The Gutteridges complained to Michael Doig, the school’s head, that they learnt of the delay in their daughter Anne’s return only after the start of the summer holidays. “We can only assume that you deliberately did not (let parents know) in an attempt to present us with a fait accompli and avoid a possibly difficult confrontation.”

They said that if Anne had been embarking on Higher courses, as she would if she were a mainstream pupil, she would not have been told to stay at home.
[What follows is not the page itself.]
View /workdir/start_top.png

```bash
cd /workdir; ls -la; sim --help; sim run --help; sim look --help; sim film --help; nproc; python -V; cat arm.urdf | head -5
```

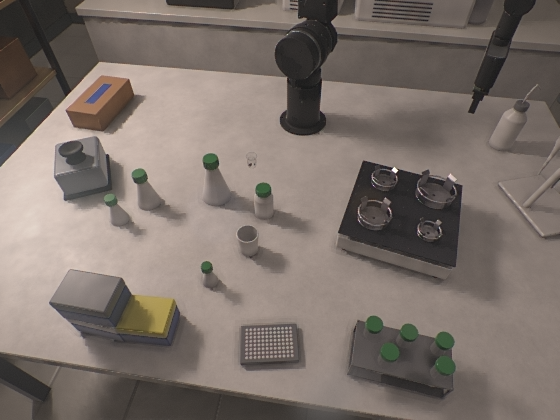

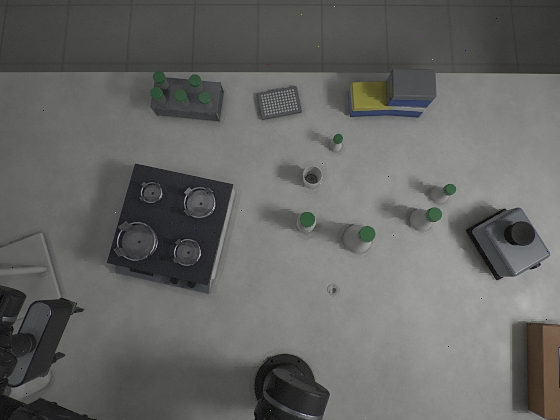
How did depriving some pupils of education “accord with North Lanarkshire’s ‘Raising Achievement for All’ strategy which is supposedly concerned with ensuring genuine equality of opportunity?” Ray Murphy, a North Lanarkshire education officer, said staff at the Cumbernauld communication disorder unit would be attending a course on therapeutic crisis intervention, which had been finalised only in mid-June. Achieving the council’s aims of high quality education included giving staff access to appropriate in-service opportunities.

But the Gutteridges replied: “Is it really too much to ask that if teachers want to undertake extra training, they use some of their 65 leave days to do so?”

Paul Dumbleton, chair of Glencryan school board in Cumbernauld, argued in the TES Scotland in June that pupils at special schools were discriminated against by having shorter days. Special schools were the best option for many children, “but at the price of 1,500 lost hours of teaching time” during school life, Mr Dumbleton said.

The Glencryan board has now proposed that North Lanarkshire pilot a longer day for senior pupils. The council has refused, partly because many children have lengthy travel times to school.

The school board will decide on its next step after the holidays but does not rule out legal action.